Raul, com a objetividade que lhe é característica, respondeu:

 

“O Cristianismo do Cristo muito se distingue do cristianismo dos cristãos. Assim é que tantos abusivos atos foram e são cometidos em nome do Cristianismo, sem que se especificasse tratar-se do segundo. Na alusão de Humberto de Campos encontramos a mesma gravidade da previsão de Jesus, ao afirmar que a Terra seria o mundo renovado do porvir, quando no mundo encontramos, ainda, toda sorte de loucuras, guerras e materialismo, e que, como o Brasil, espera no tempo as possibilidades de alcançar o seu destino traçado no Mais Além.” [A entrevista de que foi extraída a resposta acima pode ser lida na íntegra clicando-se aqui: Entrevista com Raul]

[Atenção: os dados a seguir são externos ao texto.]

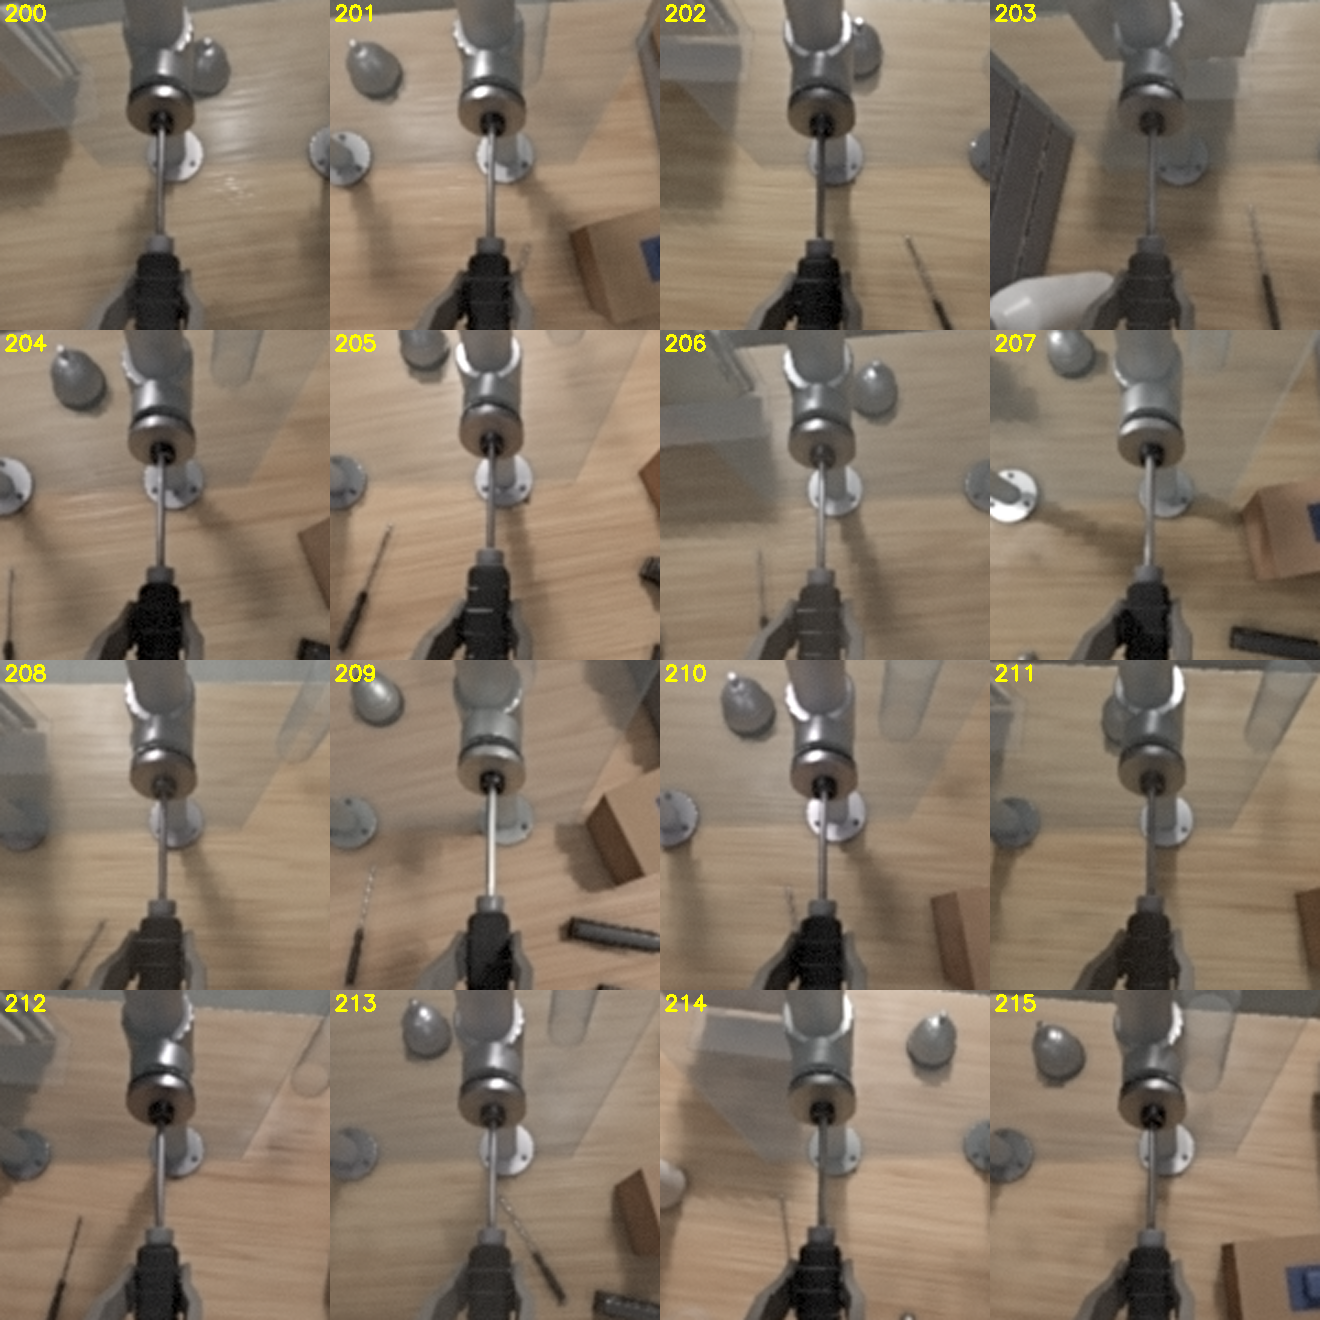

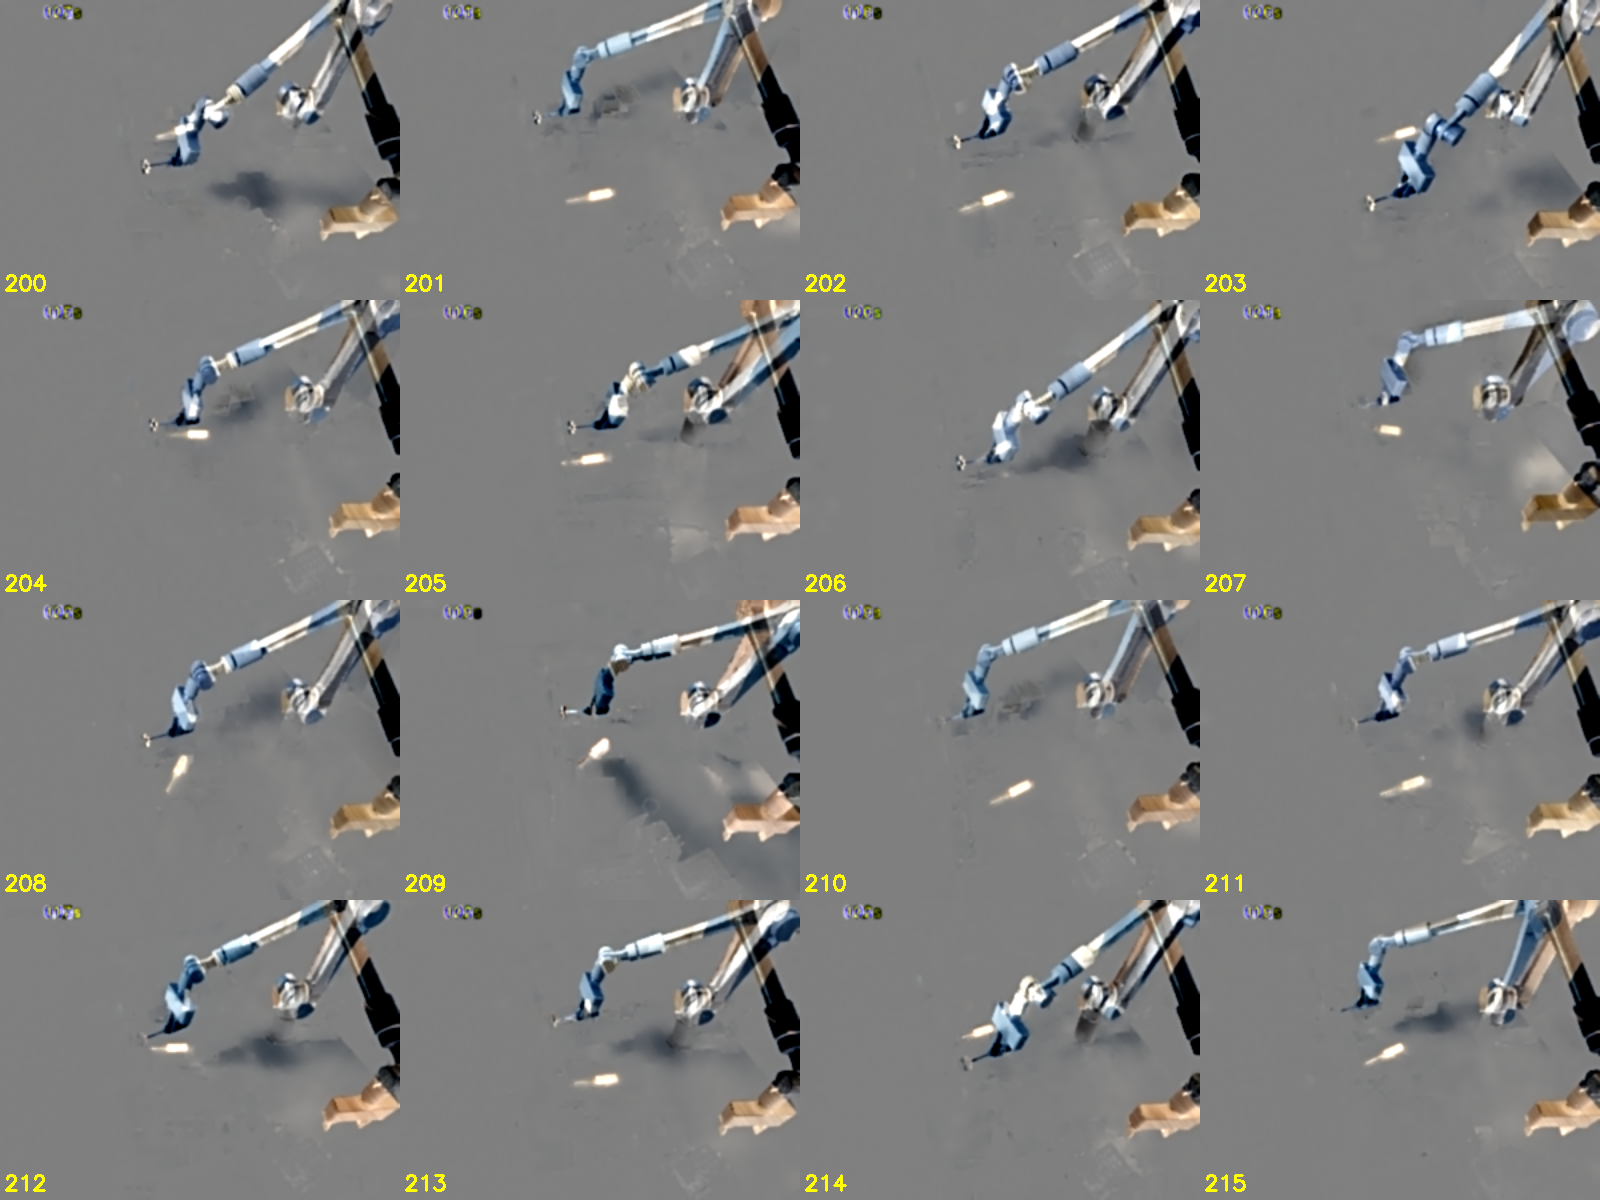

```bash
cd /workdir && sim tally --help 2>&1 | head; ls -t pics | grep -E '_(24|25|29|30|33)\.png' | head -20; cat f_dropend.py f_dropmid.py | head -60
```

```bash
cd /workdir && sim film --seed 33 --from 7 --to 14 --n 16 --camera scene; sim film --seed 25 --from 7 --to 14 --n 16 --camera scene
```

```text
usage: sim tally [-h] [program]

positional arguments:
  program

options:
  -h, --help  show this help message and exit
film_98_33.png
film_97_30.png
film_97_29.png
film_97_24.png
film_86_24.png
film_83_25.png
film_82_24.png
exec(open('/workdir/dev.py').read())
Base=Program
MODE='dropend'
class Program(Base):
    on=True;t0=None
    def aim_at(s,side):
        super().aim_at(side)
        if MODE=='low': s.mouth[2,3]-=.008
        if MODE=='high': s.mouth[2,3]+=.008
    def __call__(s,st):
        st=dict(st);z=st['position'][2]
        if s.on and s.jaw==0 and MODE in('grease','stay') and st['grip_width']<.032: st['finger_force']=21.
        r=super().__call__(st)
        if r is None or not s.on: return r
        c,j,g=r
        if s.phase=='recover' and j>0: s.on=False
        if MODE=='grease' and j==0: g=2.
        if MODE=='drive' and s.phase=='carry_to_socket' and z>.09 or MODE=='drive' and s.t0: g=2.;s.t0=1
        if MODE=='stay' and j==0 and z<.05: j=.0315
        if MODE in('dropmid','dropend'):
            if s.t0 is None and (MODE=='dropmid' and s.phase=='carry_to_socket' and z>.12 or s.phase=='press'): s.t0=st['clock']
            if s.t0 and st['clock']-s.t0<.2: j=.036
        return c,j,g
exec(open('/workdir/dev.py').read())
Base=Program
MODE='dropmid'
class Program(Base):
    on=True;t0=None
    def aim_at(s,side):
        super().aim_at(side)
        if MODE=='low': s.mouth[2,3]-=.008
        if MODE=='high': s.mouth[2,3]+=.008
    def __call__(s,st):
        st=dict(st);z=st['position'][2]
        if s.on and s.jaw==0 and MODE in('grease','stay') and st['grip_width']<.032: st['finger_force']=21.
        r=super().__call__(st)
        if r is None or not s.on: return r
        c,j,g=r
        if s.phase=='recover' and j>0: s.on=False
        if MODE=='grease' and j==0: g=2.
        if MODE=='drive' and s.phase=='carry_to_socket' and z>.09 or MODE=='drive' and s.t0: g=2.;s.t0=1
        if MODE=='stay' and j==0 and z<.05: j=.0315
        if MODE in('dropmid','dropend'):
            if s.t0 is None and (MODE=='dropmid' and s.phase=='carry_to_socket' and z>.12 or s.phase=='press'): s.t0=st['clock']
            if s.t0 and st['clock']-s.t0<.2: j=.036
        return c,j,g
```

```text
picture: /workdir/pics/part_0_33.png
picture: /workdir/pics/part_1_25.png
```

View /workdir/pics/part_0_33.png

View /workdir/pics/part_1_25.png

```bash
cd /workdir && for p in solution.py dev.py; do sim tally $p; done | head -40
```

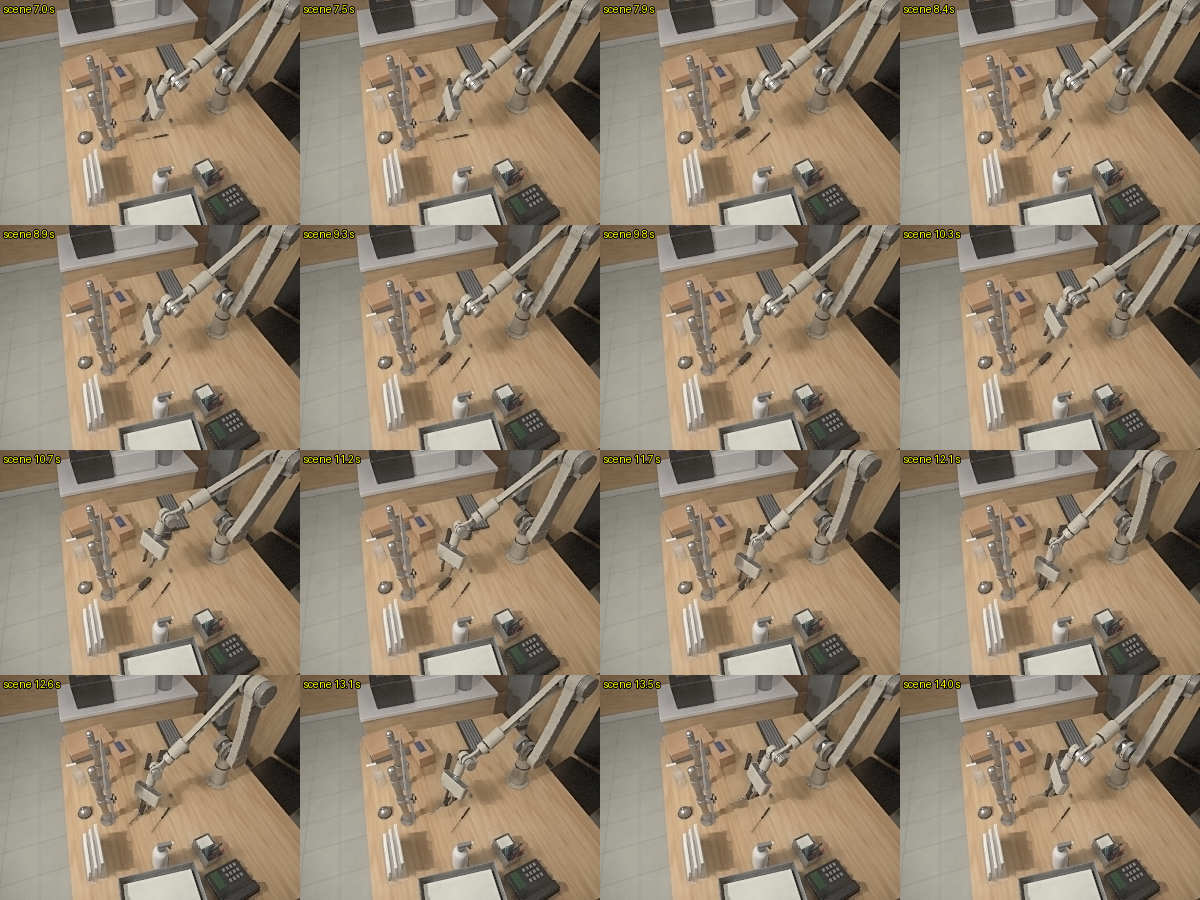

Em face de tudo o que acima foi dito, é bastante válido, pois, perguntar: Pátria do Evangelho, para onde caminhas?

Alguém, porventura, sabe dar-nos a resposta? (*)

 

 

(*) Para que não haja incompreensão acerca do que pensamos sobre o livro escrito por Humberto de Campos (Espírito), saiba o leitor que não nutrimos dúvida nenhuma quanto à veracidade do que o livro relata e menos ainda sobre a idoneidade do médium e de seu autor.